El orondo mesonero rió a carcajadas mientras su abultado papo oscilaba al compás de su risa colgando en flácidos y rugosos pliegues de su grasiento cuello. Era el típico aspirante a gracioso, cobarde y servil con los poderosos y abusivo y cruel con sus subordinados, un saco de grasa y de mierda al que le rebanaría el cuello sin sentir el menor remordimiento.

Para atender al reclutamiento de los mercenarios se habían habilitado unas oficinas en un cuartel del ejército palmireno construido en la zona norte de la ciudad, adosado por el interior a las nuevas murallas levantadas por orden de Odenato, muy cerca del palacio del gobernador.
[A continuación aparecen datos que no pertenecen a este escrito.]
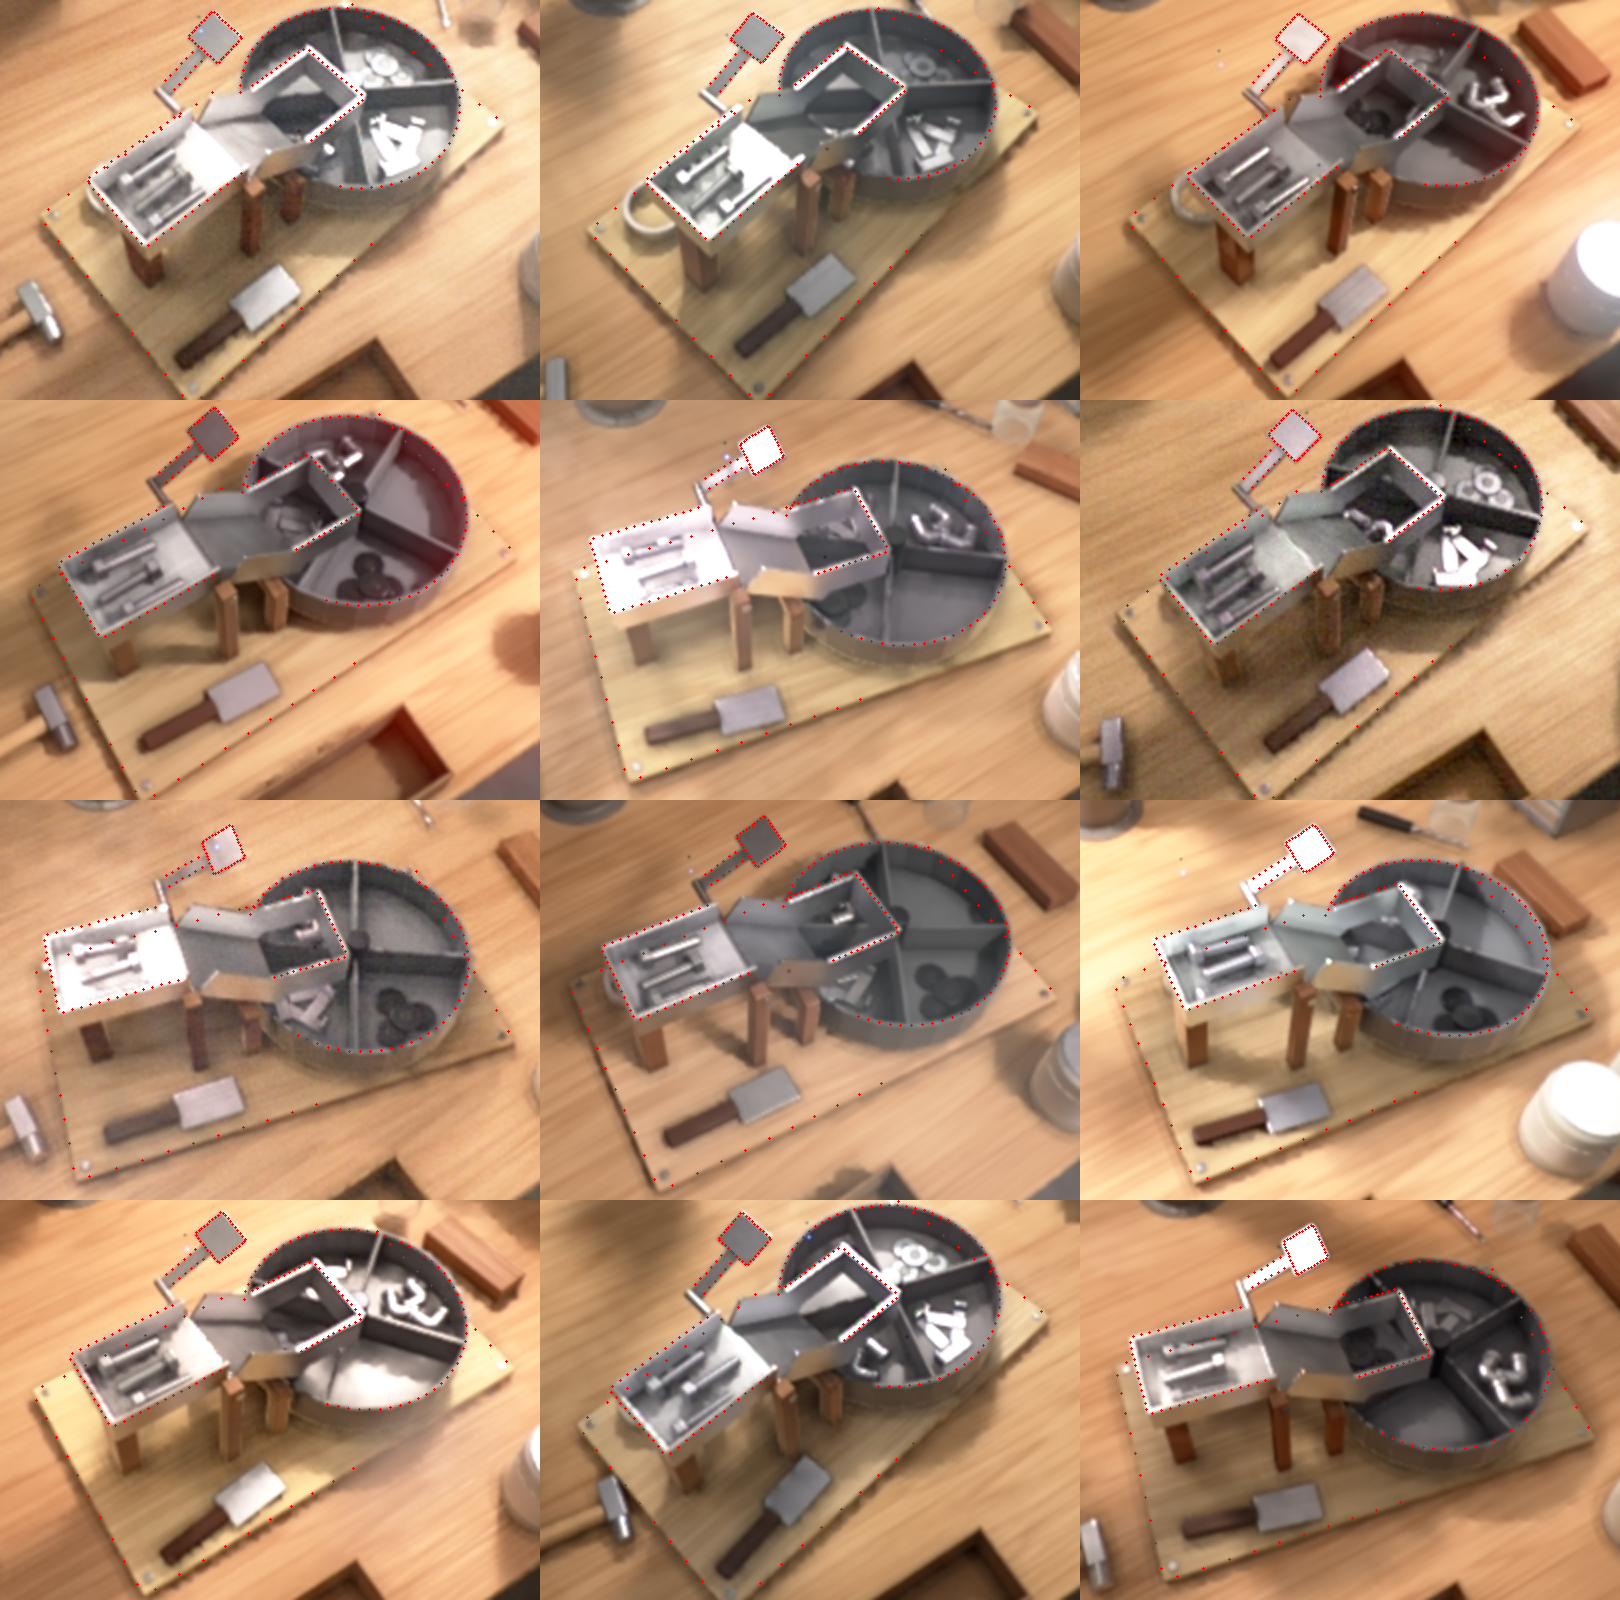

El cuartel consistía en un amplio espacio de planta cuadrada, en cuyo centro se abría un enorme claustro que servía a la vez de palestra para los ejercicios a pie con la espada y la lanza y de patio de armas; bajo uno de los pórticos laterales, decenas de jóvenes se alineaban ante unas rudas mesas de madera sobre las que tres anodinos escribas iban anotando en sendos registros a los impacientes candidatos a ingresar en el ejército de Palmira.

Varios guardias equipados con corazas y armados con largas pértigas de madera dura y flexible intentaban mantener el orden y procuraban, a golpes si era necesario, que los inquietos reclutas que esperaban para ser alistados no causaran demasiados tumultos.